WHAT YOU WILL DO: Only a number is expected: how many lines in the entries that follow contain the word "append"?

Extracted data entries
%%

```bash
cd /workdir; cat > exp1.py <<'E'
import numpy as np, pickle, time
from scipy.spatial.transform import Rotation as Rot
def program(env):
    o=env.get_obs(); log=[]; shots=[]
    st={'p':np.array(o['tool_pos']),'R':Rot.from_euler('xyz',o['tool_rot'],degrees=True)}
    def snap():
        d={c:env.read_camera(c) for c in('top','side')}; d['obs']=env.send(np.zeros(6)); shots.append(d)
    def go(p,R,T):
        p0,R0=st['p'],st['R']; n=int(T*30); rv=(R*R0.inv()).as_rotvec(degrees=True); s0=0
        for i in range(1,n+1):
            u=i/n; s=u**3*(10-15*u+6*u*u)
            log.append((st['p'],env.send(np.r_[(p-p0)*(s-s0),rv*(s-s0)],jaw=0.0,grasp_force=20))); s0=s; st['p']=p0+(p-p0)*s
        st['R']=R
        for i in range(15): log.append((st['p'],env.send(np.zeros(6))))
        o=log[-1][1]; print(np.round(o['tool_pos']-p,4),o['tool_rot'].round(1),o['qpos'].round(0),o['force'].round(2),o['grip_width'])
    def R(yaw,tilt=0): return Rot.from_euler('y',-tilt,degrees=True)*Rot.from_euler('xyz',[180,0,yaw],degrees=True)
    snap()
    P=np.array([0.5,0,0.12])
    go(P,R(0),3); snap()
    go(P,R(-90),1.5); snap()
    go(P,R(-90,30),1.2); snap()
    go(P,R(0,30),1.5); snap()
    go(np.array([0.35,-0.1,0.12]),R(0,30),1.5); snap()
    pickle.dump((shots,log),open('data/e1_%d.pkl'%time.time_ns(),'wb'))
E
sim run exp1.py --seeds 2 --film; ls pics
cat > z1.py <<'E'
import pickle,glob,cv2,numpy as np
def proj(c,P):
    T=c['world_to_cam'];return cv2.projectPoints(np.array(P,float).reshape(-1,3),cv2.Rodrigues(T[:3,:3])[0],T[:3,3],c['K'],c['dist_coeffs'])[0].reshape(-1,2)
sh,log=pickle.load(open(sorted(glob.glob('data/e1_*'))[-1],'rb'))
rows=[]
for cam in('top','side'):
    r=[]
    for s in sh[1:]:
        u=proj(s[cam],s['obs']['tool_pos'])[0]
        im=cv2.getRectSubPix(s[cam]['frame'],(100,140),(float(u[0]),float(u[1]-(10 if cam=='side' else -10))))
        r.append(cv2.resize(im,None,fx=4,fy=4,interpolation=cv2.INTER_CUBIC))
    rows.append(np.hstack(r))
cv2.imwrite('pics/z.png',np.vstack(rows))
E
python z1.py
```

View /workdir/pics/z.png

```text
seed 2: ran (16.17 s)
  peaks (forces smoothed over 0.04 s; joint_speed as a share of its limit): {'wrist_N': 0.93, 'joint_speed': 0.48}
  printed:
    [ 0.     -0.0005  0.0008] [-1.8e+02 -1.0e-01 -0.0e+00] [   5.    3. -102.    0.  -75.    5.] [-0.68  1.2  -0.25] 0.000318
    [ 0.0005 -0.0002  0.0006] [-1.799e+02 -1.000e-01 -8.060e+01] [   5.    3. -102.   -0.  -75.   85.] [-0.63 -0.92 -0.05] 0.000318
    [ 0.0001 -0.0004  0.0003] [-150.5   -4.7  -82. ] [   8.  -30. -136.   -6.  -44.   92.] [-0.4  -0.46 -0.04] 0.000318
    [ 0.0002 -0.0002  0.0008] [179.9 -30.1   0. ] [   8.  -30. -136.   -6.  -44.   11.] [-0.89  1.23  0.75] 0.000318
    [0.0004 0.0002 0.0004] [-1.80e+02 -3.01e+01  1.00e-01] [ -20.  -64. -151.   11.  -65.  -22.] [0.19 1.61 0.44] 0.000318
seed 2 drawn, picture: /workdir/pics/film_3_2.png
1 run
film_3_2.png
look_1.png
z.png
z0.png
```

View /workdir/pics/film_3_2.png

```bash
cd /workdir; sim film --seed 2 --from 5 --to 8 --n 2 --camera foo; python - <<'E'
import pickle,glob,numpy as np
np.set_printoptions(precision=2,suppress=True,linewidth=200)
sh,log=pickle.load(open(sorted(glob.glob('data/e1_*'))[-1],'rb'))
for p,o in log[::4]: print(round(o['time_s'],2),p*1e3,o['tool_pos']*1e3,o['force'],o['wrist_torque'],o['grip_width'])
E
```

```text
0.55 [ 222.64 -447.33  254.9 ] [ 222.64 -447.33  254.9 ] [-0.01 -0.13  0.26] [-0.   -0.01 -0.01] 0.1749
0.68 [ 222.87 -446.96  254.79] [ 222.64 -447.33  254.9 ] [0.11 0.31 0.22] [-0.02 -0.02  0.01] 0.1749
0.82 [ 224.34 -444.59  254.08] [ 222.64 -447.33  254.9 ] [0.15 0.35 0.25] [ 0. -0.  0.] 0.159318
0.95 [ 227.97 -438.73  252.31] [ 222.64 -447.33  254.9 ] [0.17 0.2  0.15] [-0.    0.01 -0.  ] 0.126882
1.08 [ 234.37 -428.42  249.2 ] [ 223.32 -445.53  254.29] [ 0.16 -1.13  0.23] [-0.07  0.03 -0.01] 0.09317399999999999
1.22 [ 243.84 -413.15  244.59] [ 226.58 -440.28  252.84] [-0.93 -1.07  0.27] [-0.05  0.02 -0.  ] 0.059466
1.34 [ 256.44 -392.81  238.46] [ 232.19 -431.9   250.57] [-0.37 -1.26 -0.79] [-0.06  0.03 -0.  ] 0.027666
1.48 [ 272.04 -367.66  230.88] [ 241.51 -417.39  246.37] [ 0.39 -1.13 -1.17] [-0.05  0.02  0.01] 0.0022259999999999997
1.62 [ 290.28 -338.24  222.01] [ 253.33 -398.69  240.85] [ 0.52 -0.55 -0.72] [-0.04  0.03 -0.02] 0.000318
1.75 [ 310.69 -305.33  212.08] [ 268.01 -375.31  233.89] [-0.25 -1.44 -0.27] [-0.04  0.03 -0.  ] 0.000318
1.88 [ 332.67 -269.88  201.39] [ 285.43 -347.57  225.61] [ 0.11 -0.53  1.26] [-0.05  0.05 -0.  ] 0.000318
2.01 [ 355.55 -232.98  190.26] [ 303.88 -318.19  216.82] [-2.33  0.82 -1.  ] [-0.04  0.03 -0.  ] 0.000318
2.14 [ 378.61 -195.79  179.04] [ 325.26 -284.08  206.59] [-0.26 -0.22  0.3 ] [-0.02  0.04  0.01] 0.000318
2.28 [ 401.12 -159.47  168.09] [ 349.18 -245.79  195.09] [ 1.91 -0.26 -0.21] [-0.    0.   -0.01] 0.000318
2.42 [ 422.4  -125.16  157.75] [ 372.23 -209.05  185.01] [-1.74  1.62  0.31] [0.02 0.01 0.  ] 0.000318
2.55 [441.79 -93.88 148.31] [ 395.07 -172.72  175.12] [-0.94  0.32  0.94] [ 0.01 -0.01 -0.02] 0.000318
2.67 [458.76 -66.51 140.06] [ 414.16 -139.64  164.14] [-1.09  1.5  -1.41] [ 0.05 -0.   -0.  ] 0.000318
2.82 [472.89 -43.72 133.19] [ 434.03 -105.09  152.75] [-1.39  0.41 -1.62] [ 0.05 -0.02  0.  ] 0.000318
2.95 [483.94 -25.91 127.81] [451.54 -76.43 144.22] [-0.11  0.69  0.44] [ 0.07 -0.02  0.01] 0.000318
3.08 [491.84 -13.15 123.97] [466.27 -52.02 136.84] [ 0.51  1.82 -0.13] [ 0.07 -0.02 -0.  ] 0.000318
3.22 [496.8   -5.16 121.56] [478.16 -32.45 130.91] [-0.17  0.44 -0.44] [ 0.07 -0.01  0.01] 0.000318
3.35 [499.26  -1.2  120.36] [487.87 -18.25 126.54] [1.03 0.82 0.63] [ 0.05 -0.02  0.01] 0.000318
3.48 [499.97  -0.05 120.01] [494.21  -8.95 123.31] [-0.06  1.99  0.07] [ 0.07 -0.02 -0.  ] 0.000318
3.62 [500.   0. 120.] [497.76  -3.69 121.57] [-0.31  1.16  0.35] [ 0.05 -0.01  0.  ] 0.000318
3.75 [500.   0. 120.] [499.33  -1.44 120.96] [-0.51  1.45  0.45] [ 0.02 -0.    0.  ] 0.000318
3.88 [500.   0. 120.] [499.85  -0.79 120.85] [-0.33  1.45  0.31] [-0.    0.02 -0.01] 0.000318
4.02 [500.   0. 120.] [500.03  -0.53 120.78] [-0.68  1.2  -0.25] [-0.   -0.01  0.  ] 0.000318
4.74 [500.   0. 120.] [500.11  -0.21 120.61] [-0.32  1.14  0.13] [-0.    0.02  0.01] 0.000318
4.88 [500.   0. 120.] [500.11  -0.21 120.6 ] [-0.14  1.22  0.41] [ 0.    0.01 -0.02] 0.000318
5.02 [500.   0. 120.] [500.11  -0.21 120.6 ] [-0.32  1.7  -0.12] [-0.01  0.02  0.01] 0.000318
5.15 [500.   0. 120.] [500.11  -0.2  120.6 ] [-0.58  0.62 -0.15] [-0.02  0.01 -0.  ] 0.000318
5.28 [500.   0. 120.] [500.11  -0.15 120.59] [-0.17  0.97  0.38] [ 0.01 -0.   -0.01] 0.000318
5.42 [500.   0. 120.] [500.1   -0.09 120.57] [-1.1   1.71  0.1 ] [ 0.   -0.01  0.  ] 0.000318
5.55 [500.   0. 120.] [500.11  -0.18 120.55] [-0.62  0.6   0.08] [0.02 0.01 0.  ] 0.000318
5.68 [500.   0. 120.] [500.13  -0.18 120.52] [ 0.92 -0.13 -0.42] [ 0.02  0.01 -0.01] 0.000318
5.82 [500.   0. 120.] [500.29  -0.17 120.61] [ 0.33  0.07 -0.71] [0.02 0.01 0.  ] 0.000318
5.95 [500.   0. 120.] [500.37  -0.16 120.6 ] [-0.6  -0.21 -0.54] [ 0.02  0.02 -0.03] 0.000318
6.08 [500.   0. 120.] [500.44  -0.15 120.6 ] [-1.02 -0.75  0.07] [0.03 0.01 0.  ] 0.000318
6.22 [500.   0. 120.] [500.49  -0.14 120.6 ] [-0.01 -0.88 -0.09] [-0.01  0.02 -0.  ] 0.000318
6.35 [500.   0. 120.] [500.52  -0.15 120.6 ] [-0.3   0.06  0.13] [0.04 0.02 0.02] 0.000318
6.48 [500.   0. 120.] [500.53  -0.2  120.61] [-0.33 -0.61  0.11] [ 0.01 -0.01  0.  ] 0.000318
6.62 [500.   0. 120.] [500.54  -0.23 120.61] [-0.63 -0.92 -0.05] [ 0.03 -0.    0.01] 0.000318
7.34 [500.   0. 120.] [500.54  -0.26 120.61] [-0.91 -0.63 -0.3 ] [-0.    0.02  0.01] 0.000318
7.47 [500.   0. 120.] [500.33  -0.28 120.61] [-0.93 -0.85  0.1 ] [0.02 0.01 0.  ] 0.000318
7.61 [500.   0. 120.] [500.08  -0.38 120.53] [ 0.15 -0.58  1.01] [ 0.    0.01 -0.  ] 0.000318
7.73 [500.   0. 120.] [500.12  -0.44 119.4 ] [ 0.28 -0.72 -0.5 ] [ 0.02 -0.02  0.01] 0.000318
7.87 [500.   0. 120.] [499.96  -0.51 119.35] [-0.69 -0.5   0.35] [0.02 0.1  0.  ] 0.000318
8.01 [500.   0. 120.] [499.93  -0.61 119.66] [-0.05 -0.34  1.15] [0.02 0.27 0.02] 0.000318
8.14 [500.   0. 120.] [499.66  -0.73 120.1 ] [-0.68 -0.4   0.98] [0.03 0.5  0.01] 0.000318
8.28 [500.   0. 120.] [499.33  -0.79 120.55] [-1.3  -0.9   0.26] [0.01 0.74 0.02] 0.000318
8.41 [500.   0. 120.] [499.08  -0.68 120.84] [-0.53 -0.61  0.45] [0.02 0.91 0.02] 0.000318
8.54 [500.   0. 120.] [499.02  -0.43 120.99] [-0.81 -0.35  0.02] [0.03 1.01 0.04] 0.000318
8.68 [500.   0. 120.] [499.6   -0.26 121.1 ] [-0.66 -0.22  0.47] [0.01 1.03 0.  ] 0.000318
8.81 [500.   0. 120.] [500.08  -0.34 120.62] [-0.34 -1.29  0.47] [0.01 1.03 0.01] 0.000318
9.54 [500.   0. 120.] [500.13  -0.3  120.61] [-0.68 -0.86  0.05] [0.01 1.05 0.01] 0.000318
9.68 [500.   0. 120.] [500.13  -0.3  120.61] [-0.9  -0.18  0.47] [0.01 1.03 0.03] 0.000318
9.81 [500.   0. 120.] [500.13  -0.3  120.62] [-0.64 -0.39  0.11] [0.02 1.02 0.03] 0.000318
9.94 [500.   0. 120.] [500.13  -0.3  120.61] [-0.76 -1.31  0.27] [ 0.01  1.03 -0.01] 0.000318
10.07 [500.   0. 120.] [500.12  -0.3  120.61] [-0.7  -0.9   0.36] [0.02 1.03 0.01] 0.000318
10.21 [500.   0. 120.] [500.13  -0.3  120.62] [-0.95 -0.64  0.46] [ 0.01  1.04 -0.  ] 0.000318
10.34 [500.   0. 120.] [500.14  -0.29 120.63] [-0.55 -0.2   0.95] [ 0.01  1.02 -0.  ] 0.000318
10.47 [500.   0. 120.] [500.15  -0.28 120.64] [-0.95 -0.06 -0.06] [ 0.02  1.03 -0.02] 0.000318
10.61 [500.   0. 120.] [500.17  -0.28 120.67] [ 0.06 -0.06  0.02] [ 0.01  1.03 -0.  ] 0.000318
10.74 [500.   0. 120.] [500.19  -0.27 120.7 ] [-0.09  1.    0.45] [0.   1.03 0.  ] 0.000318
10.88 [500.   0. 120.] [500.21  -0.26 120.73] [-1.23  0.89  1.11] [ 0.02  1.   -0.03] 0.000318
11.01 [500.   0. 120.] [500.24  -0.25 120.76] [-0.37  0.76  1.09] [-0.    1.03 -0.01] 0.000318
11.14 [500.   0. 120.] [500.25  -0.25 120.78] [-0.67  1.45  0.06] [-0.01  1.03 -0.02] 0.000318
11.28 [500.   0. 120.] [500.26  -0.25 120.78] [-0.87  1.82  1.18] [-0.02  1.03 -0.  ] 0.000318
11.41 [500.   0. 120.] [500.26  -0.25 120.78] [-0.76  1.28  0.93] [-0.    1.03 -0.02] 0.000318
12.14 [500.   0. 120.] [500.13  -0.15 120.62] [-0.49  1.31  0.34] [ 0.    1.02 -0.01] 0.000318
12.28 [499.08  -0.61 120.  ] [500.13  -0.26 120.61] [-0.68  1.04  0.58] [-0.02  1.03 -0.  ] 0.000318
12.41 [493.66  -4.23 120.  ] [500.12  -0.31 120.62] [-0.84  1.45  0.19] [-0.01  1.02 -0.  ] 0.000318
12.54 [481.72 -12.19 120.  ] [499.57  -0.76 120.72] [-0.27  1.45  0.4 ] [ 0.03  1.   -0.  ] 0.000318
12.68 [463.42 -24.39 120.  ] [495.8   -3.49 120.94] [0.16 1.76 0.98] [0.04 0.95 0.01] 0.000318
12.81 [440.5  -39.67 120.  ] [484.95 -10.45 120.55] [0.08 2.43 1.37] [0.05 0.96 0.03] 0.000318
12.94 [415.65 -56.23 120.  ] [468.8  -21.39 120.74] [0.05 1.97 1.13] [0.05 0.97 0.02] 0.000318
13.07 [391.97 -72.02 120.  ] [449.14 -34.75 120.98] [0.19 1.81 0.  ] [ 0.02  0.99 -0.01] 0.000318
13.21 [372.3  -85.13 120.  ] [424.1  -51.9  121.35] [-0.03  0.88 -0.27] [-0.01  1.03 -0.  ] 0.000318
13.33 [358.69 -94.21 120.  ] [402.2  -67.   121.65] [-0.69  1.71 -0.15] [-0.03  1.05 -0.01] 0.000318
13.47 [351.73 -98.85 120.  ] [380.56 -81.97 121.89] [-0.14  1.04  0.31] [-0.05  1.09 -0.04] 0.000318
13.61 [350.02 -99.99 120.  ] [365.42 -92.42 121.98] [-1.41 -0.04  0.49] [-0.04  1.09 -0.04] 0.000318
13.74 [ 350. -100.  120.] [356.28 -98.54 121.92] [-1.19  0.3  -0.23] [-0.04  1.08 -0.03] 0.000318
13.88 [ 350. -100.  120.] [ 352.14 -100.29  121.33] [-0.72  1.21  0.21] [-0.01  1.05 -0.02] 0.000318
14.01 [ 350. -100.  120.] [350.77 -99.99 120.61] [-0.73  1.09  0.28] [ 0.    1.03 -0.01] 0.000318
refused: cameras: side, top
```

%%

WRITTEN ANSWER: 5